Quien se come un buen risotto en su punto, tiene el privilegio de disfrutar de un plato de textura y sabor incomparables. El ingrediente principal de este apetitoso plato es el arroz arborio.
Verás que casi todas las recetas de risotto son muy parecidas, pero es que hacer risotto, más que una receta, es el arte de dominar la técnica. La próxima vez que prepares risotto, no te tienes que ceñir a una receta. Se trata de hacerlo una vez, descubrir el truco para lograr su textura y atreverte a experimentar con nuevos sabores.
El ingrediente básico del famoso risotto es el arroz arborio, un arroz de grano muy blanco y redondo. Este tipo de arroz tiene la particularidad de absorber mucho líquido durante la cocción, sin ponerse blando. Su contenido de almidón es sumamente alto y este se disuelve cuando se cocina. Esta característica le otorga la textura cremosa al clásico risotto italiano.
El arroz arborio debería tomarse unos 18 ó 20 minutos para estar al dente. Verás que la media taza de consomé se absorbe cada minuto y medio aproximadamente. Lo importante es que la llama esté lo suficientemente suave como para que realmente el arroz absorba el líquido y no que éste simplemente se evapore con la cocción. Espera a que absorba el líquido por completo para añadir la siguiente media taza. No dejes de remover con la cuchara de madera.
Cocina los espárragos al vapor y mantenlos aparte.
En una olla mediana, derrite la mantequilla y sofríe la cebolla picadita hasta dorar. Agrega el cebollín y retira del fuego. Mantenlos aparte.
En la misma olla agrega dos cucharadas de aceite de oliva. Añade el arroz arborio y remueve con la cuchara de madera hasta que los granos queden bien cubiertos de aceite.

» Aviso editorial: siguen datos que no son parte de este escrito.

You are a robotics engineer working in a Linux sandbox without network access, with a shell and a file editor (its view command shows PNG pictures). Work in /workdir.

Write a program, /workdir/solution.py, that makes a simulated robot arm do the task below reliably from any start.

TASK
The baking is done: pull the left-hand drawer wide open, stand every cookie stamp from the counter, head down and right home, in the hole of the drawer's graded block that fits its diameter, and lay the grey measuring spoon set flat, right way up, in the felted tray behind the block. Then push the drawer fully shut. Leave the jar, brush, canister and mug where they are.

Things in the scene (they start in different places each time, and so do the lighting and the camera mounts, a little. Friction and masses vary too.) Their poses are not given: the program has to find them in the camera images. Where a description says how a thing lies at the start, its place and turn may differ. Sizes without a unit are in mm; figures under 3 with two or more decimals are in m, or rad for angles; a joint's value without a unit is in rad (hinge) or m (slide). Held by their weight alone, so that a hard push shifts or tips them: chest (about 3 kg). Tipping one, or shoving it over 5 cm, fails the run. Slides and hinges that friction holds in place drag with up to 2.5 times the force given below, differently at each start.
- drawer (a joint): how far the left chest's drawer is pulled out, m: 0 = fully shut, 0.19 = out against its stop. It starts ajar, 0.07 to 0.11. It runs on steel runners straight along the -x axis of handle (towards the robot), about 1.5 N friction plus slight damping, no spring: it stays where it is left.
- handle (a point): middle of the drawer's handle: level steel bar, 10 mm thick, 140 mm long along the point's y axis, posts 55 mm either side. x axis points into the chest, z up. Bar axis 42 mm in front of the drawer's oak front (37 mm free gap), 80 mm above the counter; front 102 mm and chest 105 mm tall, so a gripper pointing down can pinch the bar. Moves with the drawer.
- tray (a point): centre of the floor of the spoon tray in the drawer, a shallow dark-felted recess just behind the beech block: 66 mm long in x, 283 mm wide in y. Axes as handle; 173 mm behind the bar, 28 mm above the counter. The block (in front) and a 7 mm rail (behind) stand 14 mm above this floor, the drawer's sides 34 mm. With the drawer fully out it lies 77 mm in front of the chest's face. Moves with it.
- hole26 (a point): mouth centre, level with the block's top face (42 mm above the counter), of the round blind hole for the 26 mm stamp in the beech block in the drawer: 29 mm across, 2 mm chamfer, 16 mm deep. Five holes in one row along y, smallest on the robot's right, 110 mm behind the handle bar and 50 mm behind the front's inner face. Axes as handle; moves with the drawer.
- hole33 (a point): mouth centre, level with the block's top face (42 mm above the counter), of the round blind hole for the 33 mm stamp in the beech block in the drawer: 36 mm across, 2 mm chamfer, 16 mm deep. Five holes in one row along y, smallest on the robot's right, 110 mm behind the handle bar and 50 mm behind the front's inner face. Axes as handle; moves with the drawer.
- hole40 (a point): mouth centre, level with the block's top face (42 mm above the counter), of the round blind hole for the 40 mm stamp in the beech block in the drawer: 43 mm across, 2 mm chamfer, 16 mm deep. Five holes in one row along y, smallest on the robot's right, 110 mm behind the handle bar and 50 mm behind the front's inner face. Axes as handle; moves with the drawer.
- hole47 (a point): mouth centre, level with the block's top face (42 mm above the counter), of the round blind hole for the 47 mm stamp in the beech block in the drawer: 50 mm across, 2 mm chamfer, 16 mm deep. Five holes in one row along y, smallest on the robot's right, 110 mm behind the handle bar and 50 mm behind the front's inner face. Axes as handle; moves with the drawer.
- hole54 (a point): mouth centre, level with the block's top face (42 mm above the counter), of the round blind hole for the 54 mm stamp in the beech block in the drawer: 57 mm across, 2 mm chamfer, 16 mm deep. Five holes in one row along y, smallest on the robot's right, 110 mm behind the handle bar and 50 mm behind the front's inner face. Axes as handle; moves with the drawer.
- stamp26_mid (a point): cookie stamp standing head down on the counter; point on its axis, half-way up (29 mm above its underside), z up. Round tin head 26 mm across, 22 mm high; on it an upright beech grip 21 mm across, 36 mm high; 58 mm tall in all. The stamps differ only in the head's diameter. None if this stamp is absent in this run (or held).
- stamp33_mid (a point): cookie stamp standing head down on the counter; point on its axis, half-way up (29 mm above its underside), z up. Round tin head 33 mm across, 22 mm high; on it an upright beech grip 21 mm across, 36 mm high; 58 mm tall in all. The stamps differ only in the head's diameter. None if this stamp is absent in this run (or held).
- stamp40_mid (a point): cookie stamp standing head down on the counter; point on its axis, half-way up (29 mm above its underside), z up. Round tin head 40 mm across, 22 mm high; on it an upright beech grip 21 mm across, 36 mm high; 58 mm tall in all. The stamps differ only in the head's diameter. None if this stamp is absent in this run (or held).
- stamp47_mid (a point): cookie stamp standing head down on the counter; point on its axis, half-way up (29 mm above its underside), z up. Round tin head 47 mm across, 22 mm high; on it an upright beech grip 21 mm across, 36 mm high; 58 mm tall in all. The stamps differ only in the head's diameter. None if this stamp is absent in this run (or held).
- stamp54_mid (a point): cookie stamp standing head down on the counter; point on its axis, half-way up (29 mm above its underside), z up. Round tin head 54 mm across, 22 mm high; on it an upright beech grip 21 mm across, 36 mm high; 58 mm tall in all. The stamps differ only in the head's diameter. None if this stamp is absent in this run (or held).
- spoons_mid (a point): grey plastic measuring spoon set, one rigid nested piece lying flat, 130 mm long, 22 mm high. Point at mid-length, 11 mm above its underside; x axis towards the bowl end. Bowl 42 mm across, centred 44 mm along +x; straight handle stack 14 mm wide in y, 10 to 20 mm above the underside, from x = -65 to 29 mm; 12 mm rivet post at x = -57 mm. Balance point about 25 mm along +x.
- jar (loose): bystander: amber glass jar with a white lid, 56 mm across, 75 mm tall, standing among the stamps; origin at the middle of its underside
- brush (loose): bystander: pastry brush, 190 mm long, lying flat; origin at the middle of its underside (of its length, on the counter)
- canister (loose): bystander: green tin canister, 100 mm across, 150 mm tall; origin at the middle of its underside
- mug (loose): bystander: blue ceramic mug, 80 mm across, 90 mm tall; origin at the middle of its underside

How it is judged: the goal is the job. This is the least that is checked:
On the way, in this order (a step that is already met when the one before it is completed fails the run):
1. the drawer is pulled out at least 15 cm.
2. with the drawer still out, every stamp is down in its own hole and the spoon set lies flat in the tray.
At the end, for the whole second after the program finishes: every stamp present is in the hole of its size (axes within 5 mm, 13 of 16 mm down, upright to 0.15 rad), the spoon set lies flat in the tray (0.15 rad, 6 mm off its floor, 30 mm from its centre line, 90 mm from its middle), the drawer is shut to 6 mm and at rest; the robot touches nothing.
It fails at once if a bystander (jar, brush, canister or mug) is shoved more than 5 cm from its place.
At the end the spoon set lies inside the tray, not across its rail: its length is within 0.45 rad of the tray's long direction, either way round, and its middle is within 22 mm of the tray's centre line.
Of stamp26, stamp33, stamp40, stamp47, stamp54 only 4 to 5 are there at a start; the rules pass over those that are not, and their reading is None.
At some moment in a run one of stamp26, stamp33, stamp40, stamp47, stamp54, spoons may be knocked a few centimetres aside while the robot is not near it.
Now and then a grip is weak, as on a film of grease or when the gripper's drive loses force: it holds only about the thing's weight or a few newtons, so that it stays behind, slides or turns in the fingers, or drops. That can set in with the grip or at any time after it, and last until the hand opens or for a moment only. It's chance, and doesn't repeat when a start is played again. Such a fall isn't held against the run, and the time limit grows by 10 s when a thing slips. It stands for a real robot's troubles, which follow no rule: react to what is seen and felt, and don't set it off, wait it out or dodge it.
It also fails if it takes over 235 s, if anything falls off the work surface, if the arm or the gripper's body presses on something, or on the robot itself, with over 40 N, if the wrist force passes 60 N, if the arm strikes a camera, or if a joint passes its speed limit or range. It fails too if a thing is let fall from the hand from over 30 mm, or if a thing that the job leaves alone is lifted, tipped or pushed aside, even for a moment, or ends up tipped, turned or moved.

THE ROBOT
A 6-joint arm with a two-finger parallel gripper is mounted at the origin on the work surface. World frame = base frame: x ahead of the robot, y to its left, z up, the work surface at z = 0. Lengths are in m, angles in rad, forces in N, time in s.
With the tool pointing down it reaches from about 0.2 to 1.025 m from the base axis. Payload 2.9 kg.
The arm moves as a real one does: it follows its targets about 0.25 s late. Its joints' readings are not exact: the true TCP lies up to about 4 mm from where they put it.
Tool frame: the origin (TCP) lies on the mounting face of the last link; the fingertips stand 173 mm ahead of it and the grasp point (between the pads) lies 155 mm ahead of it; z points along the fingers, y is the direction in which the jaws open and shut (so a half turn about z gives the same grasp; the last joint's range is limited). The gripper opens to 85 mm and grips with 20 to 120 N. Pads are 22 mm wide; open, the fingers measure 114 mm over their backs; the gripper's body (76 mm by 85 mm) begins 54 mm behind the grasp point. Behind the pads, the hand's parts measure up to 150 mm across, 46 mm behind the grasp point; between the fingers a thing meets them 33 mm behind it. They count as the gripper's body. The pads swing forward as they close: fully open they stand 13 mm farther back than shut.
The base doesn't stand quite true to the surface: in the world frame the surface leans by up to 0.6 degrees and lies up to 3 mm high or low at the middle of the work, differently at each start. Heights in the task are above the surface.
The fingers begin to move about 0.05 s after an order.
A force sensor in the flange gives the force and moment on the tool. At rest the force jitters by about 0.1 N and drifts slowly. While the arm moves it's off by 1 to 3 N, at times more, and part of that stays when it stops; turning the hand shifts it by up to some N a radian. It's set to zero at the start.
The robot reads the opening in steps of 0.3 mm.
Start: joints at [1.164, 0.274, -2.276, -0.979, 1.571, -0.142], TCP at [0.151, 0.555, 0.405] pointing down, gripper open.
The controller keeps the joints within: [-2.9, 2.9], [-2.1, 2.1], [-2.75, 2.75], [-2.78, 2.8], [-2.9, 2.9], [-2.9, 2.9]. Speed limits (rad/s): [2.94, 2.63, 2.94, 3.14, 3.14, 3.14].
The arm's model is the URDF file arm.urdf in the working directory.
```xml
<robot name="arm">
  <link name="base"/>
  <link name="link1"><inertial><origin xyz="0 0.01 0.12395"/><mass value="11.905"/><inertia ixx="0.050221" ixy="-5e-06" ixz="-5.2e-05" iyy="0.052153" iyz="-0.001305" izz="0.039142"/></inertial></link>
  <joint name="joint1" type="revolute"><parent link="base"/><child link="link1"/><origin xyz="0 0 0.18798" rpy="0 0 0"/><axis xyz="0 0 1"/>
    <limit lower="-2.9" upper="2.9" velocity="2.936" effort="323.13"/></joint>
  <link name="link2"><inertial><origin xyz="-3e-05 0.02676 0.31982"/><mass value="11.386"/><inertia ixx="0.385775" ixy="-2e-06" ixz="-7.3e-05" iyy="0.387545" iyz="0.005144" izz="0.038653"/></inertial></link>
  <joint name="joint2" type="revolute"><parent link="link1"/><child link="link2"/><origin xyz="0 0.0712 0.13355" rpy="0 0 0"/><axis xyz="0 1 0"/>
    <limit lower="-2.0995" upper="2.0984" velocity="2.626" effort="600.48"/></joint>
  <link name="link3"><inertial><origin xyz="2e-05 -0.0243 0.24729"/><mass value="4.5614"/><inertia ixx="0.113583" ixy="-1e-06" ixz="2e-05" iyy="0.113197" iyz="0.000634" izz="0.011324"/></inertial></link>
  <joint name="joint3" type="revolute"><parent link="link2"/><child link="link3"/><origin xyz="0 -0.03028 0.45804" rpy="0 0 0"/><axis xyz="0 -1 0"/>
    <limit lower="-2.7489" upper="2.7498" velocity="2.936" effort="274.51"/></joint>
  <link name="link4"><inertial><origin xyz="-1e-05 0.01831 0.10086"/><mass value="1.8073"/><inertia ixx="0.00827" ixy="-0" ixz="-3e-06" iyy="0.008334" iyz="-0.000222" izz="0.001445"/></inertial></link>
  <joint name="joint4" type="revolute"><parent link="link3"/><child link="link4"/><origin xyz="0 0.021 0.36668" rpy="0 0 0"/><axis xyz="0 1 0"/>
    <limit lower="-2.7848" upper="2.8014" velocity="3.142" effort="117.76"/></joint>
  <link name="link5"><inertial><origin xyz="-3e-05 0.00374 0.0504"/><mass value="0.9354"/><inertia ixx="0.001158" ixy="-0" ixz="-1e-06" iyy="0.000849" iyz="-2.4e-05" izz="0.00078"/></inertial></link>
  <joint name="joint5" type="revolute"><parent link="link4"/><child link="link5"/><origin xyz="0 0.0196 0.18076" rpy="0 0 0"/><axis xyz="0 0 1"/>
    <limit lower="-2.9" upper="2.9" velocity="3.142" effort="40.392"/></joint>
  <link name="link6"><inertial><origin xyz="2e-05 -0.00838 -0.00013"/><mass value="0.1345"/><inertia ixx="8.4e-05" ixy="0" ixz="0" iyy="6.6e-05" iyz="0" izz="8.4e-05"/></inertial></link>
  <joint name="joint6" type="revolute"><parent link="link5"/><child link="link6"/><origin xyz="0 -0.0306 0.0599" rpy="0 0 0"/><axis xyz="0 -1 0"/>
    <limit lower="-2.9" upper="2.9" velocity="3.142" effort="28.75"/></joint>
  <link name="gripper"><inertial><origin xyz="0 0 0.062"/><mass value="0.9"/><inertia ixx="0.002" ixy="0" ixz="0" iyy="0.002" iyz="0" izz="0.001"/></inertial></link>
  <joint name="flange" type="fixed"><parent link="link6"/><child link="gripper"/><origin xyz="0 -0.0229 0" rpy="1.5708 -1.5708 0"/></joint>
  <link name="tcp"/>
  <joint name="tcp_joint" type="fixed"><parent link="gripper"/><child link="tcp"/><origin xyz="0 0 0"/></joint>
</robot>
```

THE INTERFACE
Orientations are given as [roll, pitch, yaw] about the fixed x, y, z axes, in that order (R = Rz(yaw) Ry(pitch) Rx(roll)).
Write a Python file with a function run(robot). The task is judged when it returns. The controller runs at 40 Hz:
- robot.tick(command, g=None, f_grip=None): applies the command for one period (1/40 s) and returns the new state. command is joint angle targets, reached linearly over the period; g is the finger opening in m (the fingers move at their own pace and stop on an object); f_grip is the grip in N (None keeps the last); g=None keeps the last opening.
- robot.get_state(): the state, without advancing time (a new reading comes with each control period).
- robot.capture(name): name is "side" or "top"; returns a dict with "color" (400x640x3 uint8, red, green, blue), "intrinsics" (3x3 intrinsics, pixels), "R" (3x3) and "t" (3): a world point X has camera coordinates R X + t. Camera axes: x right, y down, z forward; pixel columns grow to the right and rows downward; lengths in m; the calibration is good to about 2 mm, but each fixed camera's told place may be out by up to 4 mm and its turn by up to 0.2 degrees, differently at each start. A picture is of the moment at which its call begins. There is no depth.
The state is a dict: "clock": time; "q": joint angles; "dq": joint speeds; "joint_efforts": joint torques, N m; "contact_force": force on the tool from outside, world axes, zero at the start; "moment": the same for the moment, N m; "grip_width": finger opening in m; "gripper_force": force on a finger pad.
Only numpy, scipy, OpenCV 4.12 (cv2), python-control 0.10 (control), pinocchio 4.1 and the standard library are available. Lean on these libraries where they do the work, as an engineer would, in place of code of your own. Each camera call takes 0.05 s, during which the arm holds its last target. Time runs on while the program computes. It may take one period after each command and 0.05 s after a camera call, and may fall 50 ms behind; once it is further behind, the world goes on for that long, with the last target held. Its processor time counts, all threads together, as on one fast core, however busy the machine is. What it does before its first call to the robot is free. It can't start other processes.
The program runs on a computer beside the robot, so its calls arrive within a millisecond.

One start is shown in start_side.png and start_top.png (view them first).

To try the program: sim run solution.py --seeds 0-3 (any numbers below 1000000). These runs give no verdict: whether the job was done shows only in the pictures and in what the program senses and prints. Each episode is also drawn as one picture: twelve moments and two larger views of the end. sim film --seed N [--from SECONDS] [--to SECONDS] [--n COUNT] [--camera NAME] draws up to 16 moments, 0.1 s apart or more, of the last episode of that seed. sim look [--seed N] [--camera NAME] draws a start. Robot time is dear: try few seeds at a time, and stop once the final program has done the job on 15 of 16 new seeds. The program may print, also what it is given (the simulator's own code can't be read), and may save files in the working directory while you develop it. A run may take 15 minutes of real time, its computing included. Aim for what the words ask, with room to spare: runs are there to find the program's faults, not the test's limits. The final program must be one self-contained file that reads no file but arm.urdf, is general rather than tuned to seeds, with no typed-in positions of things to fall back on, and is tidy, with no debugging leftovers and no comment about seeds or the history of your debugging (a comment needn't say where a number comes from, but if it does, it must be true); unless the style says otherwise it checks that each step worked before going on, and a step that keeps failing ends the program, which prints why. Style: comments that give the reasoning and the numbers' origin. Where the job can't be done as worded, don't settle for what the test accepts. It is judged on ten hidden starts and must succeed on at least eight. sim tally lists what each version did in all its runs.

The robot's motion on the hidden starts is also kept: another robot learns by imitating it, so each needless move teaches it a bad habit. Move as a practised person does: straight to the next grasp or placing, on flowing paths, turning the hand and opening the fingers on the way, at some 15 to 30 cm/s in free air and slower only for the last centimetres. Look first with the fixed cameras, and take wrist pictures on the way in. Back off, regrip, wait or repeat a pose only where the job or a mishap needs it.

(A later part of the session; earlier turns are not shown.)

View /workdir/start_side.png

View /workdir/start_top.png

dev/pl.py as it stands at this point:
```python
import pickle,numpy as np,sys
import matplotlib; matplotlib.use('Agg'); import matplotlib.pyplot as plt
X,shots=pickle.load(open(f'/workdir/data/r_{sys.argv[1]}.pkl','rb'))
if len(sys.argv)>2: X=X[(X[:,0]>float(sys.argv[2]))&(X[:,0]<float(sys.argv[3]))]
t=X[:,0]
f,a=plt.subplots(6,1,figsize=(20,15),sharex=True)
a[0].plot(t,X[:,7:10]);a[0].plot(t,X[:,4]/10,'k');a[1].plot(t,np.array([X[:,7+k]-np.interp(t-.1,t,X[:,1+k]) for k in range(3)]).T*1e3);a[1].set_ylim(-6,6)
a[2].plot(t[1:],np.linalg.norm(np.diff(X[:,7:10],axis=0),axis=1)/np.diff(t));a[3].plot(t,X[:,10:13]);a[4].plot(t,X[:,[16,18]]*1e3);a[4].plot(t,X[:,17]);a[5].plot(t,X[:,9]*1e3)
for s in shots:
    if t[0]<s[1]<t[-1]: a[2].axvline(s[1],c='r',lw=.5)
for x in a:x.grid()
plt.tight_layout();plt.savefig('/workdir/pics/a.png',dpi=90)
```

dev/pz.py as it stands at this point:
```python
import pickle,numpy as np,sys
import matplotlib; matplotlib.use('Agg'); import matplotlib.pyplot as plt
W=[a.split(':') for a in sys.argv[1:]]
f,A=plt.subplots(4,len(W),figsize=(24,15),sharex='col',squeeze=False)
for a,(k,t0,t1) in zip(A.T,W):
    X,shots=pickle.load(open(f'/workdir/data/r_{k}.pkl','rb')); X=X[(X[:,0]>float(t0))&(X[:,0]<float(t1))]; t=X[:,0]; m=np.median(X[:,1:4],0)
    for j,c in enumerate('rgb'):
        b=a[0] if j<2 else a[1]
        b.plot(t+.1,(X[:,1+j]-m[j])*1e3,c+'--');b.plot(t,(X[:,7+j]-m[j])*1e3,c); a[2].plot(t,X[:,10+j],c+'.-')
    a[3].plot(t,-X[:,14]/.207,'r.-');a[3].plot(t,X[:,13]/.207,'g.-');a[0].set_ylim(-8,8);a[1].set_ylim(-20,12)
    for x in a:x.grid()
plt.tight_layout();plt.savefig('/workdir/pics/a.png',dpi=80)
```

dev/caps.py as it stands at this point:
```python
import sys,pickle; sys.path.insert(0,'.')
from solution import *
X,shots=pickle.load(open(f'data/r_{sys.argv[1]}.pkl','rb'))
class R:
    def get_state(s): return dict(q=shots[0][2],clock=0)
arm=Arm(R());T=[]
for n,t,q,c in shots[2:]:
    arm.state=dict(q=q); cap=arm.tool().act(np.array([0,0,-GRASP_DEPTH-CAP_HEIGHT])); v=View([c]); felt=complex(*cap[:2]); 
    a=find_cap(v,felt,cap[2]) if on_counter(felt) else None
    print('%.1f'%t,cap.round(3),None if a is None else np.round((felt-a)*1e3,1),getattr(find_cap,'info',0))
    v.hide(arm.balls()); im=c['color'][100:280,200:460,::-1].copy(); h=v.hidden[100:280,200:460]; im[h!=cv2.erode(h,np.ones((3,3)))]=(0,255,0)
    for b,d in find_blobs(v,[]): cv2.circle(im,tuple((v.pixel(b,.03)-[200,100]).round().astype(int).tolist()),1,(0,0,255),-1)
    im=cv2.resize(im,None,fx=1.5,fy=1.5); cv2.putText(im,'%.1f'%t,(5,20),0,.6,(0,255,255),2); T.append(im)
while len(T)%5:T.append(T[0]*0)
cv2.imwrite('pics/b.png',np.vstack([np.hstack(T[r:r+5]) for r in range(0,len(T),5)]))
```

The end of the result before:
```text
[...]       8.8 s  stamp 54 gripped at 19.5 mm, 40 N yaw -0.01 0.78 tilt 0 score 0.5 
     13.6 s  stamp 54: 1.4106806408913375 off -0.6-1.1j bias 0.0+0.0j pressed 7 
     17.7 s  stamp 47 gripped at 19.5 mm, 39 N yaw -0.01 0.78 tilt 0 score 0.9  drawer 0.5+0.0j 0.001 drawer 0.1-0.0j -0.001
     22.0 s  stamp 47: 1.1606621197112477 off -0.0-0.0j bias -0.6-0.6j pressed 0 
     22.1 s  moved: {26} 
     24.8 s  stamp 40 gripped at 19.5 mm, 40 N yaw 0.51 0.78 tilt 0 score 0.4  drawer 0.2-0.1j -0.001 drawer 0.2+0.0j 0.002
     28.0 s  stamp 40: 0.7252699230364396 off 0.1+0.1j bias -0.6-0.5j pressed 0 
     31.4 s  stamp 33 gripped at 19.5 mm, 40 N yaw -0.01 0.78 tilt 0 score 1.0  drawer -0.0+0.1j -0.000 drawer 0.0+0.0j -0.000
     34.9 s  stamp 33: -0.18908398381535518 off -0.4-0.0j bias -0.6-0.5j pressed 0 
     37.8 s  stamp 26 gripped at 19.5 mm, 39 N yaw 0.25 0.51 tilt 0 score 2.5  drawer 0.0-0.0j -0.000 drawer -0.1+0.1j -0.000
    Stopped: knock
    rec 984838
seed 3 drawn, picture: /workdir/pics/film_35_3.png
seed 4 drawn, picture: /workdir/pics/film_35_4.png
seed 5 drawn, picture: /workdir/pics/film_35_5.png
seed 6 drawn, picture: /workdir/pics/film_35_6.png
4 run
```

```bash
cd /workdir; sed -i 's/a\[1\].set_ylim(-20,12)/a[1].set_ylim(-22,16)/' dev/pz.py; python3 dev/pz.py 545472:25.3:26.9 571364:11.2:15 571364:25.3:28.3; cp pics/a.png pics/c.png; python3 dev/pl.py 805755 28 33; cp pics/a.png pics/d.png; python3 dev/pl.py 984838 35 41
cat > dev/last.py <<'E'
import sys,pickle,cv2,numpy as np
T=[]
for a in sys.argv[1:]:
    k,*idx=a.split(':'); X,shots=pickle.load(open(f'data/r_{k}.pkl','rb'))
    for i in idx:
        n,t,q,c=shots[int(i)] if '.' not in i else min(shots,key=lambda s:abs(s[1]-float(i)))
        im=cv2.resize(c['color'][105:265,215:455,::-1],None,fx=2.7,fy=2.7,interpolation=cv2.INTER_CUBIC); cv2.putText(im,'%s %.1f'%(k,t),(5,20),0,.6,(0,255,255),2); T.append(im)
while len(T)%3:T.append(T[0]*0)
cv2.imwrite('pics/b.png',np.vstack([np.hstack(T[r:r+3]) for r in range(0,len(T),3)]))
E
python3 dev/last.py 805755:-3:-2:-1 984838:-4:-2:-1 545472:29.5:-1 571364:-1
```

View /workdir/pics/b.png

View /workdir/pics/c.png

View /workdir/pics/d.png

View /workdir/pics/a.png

Añade media taza de consomé tibio y remueve con la cuchara de madera hasta que el arroz lo absorba por completo. Repite esta operación, agregando media taza de caldo cada vez, hasta que el arroz esté al dente, unos 20 minutos.
Por último, vierte el vino blanco. Agrega la cebolla y el cebollín e incorpora los espárragos y la última cucharada de aceite. Ajusta la sal y la pimienta y cocina apenas un poquito más. Vierte el jugo de limón y decora con la ralladura y el queso parmesano. Sirve de inmediato.
Debes mantener el consomé siempre bien caliente mientras lo vas incorporando al risotto. Ten a mano una o dos tazas adicionales de consomé, por si se terminara y todavía el arroz no estuviera al dente.
Yo prefiero los espárragos frescos para hacer el risotto. Lo ideal para conservar su color verde muy vivo, es ponerlos en agua helada una vez cocidos. De esta forma evitarás que se sigan cocinando y mantendrán la textura perfecta. Recuerda añadirlos sólo al final para evitar que se cocinen demasiado.
Utiliza siempre aceite de oliva para hacer risotto. En esta receta, la razón de combinar el aceite de oliva con mantequilla es una cuestión de sabores.